Антуан был до того удивлен, обнаружив эти слова, вышедшие из-под отцовского пера, что не решился снова связать пачку.
Однако не все письма были проникнуты таким жарким чувством:
"…Признаюсь, одна фраза в твоем письме пришлась мне не по душе. Заклинаю тебя, Люси, не пользуйся моим отсутствием и не теряй слишком много времени за фортепиано. Поверь мне. Музыка вызывает экзальтацию такого рода, которая оказывает пагубное воздействие на чувствования еще юной души, она приучает к праздности, развязывает воображение и, того и гляди, отвратит женщину от ее прямых, положенных ей обязанностей…"

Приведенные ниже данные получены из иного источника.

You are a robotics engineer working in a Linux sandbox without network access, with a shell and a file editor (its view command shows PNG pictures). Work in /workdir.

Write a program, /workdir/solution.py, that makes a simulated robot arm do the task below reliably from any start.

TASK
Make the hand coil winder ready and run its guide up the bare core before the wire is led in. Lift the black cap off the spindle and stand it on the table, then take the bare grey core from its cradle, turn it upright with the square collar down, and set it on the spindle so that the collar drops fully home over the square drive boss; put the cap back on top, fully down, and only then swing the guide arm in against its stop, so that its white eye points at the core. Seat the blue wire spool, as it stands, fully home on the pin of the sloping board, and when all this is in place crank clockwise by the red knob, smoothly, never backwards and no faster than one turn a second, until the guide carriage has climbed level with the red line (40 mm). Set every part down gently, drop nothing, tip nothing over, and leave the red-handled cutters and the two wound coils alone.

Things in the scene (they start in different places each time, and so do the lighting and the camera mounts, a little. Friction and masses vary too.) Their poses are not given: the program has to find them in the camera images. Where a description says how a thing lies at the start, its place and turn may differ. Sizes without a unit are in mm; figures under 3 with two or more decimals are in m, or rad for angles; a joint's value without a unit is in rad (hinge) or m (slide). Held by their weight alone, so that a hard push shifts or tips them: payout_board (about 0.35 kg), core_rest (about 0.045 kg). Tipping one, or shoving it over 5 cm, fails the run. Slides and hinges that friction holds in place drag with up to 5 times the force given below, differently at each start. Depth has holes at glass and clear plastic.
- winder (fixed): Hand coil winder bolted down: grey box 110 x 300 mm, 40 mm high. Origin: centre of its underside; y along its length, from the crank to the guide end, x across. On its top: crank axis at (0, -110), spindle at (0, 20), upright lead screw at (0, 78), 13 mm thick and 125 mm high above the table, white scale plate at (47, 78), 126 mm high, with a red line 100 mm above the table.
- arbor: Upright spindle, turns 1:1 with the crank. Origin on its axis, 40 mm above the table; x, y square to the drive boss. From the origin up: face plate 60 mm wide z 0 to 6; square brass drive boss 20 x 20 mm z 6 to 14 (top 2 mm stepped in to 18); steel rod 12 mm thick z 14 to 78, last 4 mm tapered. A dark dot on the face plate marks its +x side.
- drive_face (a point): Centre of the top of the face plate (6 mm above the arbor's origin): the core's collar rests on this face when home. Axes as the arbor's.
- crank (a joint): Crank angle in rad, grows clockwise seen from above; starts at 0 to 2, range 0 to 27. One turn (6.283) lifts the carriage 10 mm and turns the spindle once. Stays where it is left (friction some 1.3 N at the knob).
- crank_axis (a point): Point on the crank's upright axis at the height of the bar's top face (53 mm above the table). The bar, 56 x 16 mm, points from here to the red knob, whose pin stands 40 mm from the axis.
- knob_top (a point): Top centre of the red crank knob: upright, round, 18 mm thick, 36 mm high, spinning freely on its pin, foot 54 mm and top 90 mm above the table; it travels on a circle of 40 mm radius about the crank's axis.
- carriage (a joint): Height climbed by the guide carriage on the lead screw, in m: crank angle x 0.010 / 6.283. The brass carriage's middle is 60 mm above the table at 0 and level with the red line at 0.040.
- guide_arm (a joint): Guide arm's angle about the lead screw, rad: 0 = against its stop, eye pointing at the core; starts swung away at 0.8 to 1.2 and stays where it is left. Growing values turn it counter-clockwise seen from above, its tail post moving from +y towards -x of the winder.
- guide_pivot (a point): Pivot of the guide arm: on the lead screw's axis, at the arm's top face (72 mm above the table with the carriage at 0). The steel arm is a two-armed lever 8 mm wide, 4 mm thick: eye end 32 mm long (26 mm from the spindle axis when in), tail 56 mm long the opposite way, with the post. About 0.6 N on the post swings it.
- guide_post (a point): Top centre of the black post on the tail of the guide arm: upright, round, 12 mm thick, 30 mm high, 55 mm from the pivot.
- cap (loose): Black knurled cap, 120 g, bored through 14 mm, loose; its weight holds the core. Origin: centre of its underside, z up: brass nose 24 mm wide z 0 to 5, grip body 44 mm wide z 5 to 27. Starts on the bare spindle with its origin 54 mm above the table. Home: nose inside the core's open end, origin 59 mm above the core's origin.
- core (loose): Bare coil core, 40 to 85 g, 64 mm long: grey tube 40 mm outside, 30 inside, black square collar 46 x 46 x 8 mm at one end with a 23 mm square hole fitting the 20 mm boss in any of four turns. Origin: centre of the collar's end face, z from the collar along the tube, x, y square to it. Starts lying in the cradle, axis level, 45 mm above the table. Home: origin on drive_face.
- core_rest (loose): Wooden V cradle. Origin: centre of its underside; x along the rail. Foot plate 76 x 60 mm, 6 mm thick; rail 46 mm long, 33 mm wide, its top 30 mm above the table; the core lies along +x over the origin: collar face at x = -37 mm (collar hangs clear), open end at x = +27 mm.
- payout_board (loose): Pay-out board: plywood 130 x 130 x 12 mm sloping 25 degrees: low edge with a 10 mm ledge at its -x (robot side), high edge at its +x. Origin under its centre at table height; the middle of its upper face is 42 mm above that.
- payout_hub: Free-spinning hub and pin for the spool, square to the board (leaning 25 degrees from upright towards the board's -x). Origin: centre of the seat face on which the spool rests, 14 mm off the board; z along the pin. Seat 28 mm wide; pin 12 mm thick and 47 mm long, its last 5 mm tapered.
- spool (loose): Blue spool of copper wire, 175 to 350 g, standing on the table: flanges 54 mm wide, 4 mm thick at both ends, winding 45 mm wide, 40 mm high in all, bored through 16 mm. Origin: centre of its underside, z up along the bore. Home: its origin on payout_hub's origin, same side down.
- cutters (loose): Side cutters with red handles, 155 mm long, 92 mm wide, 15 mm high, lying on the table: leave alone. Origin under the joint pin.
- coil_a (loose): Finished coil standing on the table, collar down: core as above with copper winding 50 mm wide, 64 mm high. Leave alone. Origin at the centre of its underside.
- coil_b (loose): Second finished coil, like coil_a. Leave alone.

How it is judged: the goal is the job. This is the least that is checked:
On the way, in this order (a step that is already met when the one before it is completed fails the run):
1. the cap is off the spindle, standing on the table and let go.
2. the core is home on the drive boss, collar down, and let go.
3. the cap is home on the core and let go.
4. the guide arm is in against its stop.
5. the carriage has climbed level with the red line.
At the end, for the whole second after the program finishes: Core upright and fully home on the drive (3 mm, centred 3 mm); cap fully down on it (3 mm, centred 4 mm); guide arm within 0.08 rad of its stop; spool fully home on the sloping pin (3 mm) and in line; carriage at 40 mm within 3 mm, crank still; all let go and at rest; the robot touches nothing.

Иной раз тон становился даже раздраженным:
"…Ты не хочешь меня понять, и вижу, что ты никогда меня не понимала. Ты обвиняешь меня в эгоизме, это меня-то, чья жизнь без остатка отдана другим. Если наберешься смелости, осведомись у аббата Нуайеля, что следует думать на сей счет! Ты бы возблагодарила бога, гордилась бы тем, что моя жизнь сплошное самопожертвование, если бы только могла вникнуть в ее суть, нравственное величие, в высшую цель! А ты низко ревнуешь и думаешь лишь о том, как бы из личных соображений лишить благотворительные заведения моего руководства, в котором они нуждаются!"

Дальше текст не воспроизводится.